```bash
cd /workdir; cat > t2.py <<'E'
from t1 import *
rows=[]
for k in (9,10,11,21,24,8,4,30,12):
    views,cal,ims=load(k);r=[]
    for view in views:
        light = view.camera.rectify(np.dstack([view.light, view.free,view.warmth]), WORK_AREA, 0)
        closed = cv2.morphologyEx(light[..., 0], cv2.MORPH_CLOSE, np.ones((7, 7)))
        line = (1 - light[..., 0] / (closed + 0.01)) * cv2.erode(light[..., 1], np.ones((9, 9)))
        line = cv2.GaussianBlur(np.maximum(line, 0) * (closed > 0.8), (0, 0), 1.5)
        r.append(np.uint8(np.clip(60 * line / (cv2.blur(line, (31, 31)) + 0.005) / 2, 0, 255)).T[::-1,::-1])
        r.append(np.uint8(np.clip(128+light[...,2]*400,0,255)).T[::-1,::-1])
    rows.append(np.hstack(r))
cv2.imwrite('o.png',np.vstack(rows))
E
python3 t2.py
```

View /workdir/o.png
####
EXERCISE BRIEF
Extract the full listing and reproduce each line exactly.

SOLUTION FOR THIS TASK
```bash
cd /workdir; cat > t2.py <<'E'
from t1 import *
rows=[]
for k in (9,10,11,21,24,8,4,30,12):
    views,cal,ims=load(k);r=[]
    for view in views:
        light = view.camera.rectify(np.dstack([view.light, view.free,view.warmth]), WORK_AREA, 0)
        closed = cv2.morphologyEx(light[..., 0], cv2.MORPH_CLOSE, np.ones((7, 7)))
        line = (1 - light[..., 0] / (closed + 0.01)) * cv2.erode(light[..., 1], np.ones((9, 9)))
        line = cv2.GaussianBlur(np.maximum(line, 0) * (closed > 0.8), (0, 0), 1.5)
        r.append(np.uint8(np.clip(60 * line / (cv2.blur(line, (31, 31)) + 0.005) / 2, 0, 255)).T[::-1,::-1])
        r.append(np.uint8(np.clip(128+light[...,2]*400,0,255)).T[::-1,::-1])
    rows.append(np.hstack(r))
cv2.imwrite('o.png',np.vstack(rows))
E
python3 t2.py
```

View /workdir/o.png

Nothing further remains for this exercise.